All this has changed since the rollout of the new homepage. If a user wants to know which application her 538 friends have installed, who is now friend with who, who is now single or no longer on the market, she will have to visit each of their profile. The homepage is now just an advanced clone of Twitter broadcasting what's on your friends' mind and no application is visible. Imagine if Google News decided to remove the Tech and the Sport sections!
What used to be the best distribution channel for developers of social networks applications is now completely useless.
So who is benefiting from this new interface? Not the applications developers obviously. Not the user either whose discovery mechanism has just been emasculated. Maybe Facebook in its apparent desire to kill Twitter. The applications were supposed to make the site stickier. Removing them from the homepage is, I think, a mistake and I'm curious to see if the growth rates of applications adoptions will stay the same. I bet not.

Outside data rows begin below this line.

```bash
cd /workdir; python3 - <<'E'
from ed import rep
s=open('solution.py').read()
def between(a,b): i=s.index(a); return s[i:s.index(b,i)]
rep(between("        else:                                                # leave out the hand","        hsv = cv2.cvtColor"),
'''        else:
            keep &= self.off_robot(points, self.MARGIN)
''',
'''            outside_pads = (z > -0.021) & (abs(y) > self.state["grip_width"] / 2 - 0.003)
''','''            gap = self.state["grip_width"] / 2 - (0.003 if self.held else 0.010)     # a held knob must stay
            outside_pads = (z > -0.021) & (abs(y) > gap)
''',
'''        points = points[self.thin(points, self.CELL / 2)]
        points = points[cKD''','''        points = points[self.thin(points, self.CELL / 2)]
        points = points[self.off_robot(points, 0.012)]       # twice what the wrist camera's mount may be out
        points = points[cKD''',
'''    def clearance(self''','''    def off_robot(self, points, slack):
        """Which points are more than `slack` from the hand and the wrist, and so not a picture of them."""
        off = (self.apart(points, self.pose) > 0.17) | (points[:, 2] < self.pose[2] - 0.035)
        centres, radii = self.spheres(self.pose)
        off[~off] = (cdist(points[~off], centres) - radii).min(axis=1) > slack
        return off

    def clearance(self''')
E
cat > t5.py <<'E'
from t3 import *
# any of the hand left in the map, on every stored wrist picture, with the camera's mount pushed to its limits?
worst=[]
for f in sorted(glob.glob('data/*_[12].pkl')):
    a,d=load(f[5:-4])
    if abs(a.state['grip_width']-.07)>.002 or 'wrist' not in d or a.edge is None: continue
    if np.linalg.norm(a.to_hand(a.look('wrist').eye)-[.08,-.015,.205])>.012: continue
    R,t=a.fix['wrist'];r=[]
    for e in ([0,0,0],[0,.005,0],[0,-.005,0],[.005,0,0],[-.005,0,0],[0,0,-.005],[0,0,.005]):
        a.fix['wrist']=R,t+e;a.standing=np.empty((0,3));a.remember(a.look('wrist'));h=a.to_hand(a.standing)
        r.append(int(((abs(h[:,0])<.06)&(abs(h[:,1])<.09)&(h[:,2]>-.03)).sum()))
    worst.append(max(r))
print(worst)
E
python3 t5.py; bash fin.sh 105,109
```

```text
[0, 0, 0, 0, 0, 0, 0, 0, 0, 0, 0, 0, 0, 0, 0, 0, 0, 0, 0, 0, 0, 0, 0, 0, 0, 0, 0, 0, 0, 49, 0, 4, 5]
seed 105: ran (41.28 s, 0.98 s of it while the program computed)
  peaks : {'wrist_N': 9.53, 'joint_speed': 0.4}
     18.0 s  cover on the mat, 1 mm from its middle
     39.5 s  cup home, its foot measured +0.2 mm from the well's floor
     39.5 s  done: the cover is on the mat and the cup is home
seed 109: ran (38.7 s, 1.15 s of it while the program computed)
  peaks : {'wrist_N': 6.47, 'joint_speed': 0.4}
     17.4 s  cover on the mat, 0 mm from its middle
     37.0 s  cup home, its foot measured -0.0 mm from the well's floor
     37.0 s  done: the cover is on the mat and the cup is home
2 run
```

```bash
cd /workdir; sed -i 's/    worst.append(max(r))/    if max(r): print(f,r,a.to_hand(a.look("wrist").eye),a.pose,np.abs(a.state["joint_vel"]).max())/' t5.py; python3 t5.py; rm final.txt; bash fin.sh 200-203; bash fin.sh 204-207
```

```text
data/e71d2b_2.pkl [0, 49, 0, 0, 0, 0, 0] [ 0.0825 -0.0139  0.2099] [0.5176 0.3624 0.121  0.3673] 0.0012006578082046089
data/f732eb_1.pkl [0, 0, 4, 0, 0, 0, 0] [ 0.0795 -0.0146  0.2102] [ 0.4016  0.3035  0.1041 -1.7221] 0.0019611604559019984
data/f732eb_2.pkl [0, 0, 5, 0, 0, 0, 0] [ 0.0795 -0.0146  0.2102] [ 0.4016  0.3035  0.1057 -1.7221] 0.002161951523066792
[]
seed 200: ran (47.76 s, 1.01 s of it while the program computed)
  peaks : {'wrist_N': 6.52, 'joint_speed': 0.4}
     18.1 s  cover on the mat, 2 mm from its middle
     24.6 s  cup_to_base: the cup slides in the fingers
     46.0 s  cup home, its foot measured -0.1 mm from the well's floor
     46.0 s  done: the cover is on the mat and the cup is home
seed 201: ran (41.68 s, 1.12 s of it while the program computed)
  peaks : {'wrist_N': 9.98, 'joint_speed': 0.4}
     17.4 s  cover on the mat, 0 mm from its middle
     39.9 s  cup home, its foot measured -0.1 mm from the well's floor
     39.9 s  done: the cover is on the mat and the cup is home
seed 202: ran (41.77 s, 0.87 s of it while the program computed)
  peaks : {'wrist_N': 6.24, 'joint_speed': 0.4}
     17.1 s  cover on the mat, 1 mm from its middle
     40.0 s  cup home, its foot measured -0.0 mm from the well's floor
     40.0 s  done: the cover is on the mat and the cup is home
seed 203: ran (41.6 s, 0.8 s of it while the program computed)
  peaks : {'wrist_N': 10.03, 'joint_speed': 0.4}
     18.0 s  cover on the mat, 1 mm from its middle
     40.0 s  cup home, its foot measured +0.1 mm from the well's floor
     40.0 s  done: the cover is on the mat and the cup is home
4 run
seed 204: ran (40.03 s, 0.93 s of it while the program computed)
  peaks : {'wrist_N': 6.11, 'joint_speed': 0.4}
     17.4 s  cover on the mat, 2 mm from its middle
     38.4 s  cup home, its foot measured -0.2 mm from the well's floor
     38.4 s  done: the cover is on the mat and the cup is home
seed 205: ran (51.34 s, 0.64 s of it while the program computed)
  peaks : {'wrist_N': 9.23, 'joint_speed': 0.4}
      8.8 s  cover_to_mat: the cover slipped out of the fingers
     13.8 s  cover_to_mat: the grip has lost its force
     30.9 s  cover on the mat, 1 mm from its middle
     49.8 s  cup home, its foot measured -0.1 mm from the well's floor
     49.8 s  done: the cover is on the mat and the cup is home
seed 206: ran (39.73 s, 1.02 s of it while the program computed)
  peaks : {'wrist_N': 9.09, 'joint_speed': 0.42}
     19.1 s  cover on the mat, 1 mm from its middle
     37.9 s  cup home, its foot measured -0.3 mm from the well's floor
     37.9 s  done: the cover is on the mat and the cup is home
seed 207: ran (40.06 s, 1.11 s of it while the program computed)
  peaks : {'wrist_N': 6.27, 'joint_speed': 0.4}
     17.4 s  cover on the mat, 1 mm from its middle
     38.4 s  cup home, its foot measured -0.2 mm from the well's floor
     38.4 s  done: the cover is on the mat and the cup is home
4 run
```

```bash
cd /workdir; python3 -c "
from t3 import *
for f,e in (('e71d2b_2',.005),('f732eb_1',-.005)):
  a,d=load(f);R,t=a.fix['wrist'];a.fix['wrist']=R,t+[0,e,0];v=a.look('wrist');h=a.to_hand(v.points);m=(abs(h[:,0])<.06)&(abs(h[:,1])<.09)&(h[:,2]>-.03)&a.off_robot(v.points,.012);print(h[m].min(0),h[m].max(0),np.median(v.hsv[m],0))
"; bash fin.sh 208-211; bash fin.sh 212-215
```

Ultimately this is a proof that relying on the availability of some 3rd party's APIs for the future of your company is inherently wrong. Yes tapping into opened APIs is great for some things but handing over the control of your key success parameters (monetization engine, distribution channel, user's data) is way to dangerous. If you do not own your users nor the route to them, you're at the mercy of your partners and that, brother, is bad news.